The quantity of heat Q, is the quantity of energy exchanged by these three types of transfers, it is expressed in joule (J). By convention, Q > 0 if the system receives energy. Thermodynamics is based on the concept of heat in the formulation of the first and second principles of thermodynamics.

Sun and Earth (The Sun and Earth form an ongoing example of a heating process. Some of the Sun’s thermal radiation strikes and heats the Earth. Compared to the Sun, Earth has a much lower temperature and so sends far less thermal radiation back to the Sun. The heat of this process can be quantified by the net amount, and direction (Sun to Earth), of energy it transferred in a given period of time. Image credit: NASA Ames/JPL-Caltech/T. Pyle)

The meaning of the word heat in everyday language often causes ambiguities and confusion, especially with temperature. While it is true that spontaneous heat transfer occurs from the higher temperature regions to the lower temperature regions, it is nevertheless possible to carry out a heat transfer from a cold body to the hot body, using of a thermal machine like a refrigerator. Moreover, during a change of state, a pure body does not change temperature while it exchanges energy in the form of heat.

The simplest example of a situation involving a heat transfer is that of two bodies in contact having different temperatures. The hottest body yields energy to the coldest body by conduction; its temperature decreases, the disorder, the thermal agitation, decreases. In return, the temperature of the cold body increases, the thermal agitation increases within it.

History and evolution of terminology

Heat, in everyday language, is often confused with the notion of temperature. Although very different from a scientific point of view, the two notions are still related to each other and the history of the genesis of thermodynamics has sometimes led to this confusion. Expressions such as “hot water” could lead to the mistaken belief that heat is a property of the system when it is a transfer of energy. Also, it is incorrect to say “the water loses heat” when it cools. The expression “heat transfer” is a pleonasm that is very widespread.

Until the eighteenth century, scientists thought that heat consisted of a fluid that had been called phlogiston (theory of phlogiston).

In the nineteenth century, heat was assimilated to a fluid: caloric. The progress and success of calorimetry imposed this theory until the middle of the nineteenth century. This concept is, for example, taken up by Sadi Carnot: a heat engine can only work if the heat flows from a body whose temperature is higher to a body whose temperature is lower; reasoning corresponding to an analogy with a hydraulic machine that derives its energy from the passage of water from a high altitude reservoir to a lower altitude reservoir.
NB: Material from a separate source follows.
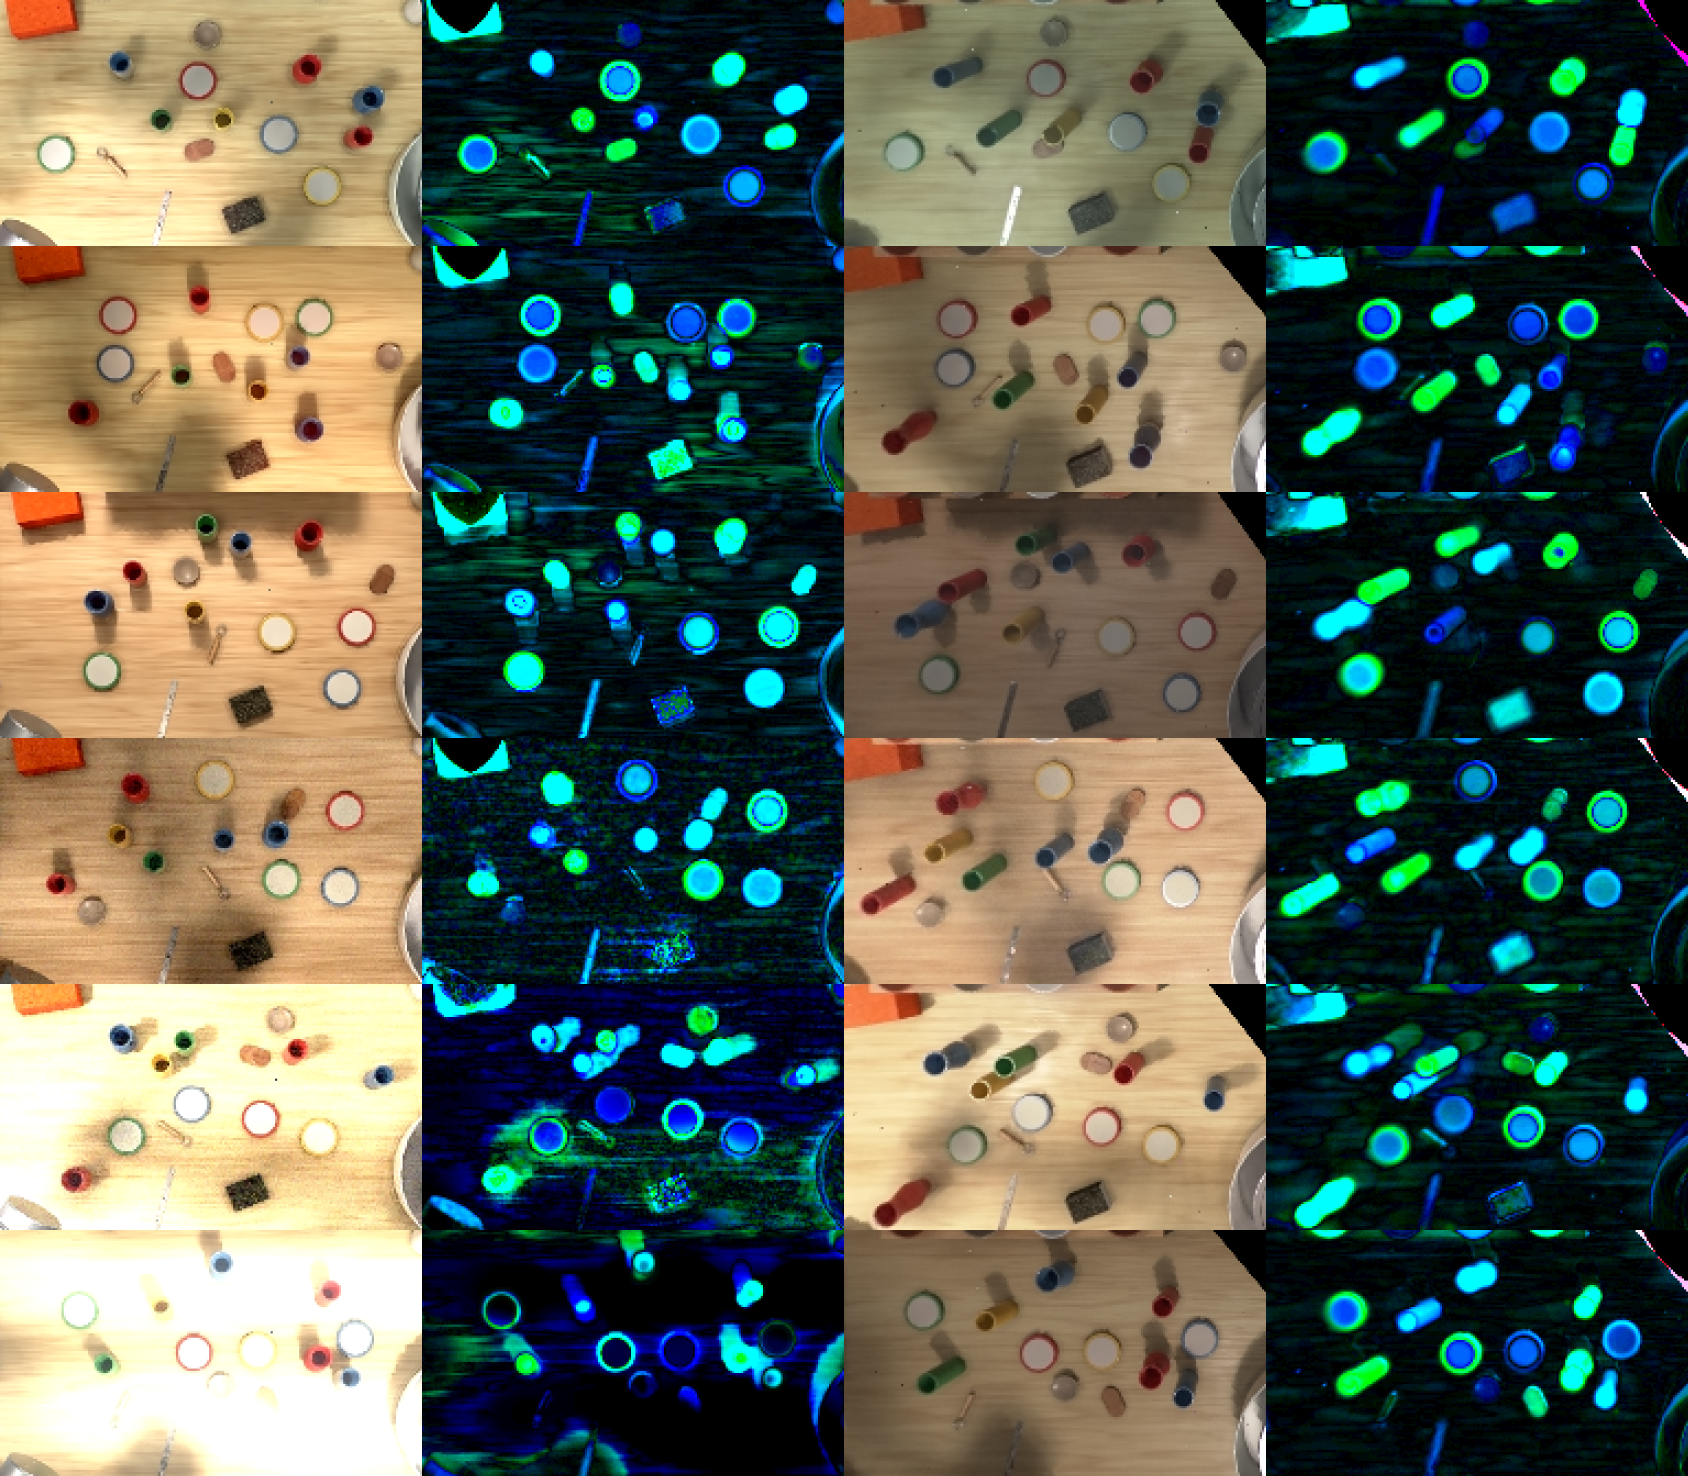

It is only with the advent of statistical thermodynamics that heat will be defined as a transfer of the thermal agitation of particles at the microscopic level. A system whose particles are statistically more agitated will have an equilibrium temperature, defined at the macroscopic scale, higher. Temperature is therefore a macroscopic quantity which is the statistical reflection of kinetic energies of particles at the microscopic scale. During random shocks, the most agitated particles transmit their kinetic energies to the least agitated particles. The balance of these transfers of microscopic kinetic energies corresponds to the heat exchanged between systems consisting of particles whose average thermal agitation is different.

Temperature is an intensive state function used to describe the equilibrium state of a system whereas heat is a transfer of thermal agitation comparable to a quantity of energy, associated with the evolution of a system between two distinct or identical states if the transformation is cyclic.